Последний реанорец. Том I и Том II
Шрифт:
— Вот! — язвительно заметил Трубецкой, тряся пальцем перед носом Потёмкина. — Сам признался, что валькирия! Война — мужское дело. Девушки должны быть как моя Алиша. Умные, нежные, обходительные. Лишь в редких случаях способная постоять за себя, причем должна находиться под мужским крылом. Ведь что это за мужик, который не может защитить собственную женщину?

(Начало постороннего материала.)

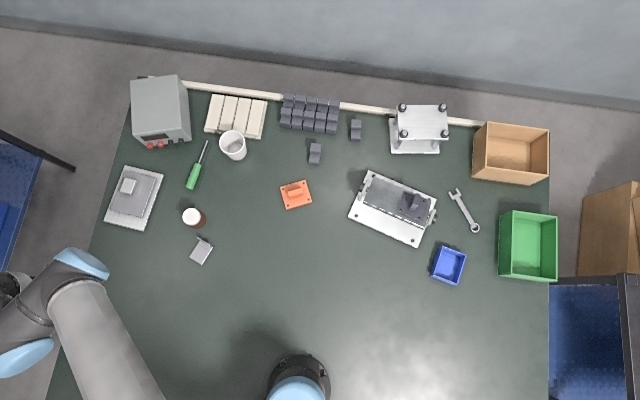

А твоя только крушить горазда!
— Чего?! Внучку мою решил обидеть? — взбеленился вдруг Александр, а в помещении разом потемнело. — Да я тебя сейчас в бараний рог скручу
— А ты попробуй! — не остался в долгу Михаил, и глаза того налилась неестественной синевой морской волны.
— Господи, Куня, они опять за старое, — простонала с безнадёгой Алина, обращаясь к подруге, и наблюдая за двумя стариками, переругивающимися за пологом тишины. Даже не слыша князей, девушка уже понимала, что происходит.
— Думаешь, спорят, кому он достанется? — полюбопытствовала Прасковья, не сводя заинтересованного взгляда с Ежова и Лазарева.
— Прости, Куня, но это и так понятно, какому роду он достанется, — просияла Трубецкая, поддев свою собеседницу.
— Это с чего ты так решила? — надула губы Черная Боярышня. — Мы тоже воителей взращиваем.
— Но не таких как мы! — не осталась в долгу Алина.
— Сука!.. Как же… всё горит! — вырвался хриплый рык изо рта. — Проклятье…
Треск внутри был настолько громким и отчетливым, что мне казалось, что это ломаются собственные кости и разрываются мыщцы и сухожилия, а нервы кто-то окунул в кислоту. Жжение было настолько обжигающим, будто вместо крови, по венам гуляла раскалённая лава.
Но уже в следующую секунду треск превратился в шелестящий оглушающий гул, а затем внутри груди, словно прорвало плотину или сошла настоящая лавина, и следом из моего тела стал просачиваться ярко-алый туман.
— Всем прочь! — услышал я громкий крик. — Не подходите к парню! Я сам!
Перед глазами всё плыло, руки по запястья и часть коленей уже находись в каменном канвасе арены, но я успел разглядеть вначале ноги, а после неожиданный спаситель склонился, и удалось разглядеть чуть морщинистое лицо незнакомого человека.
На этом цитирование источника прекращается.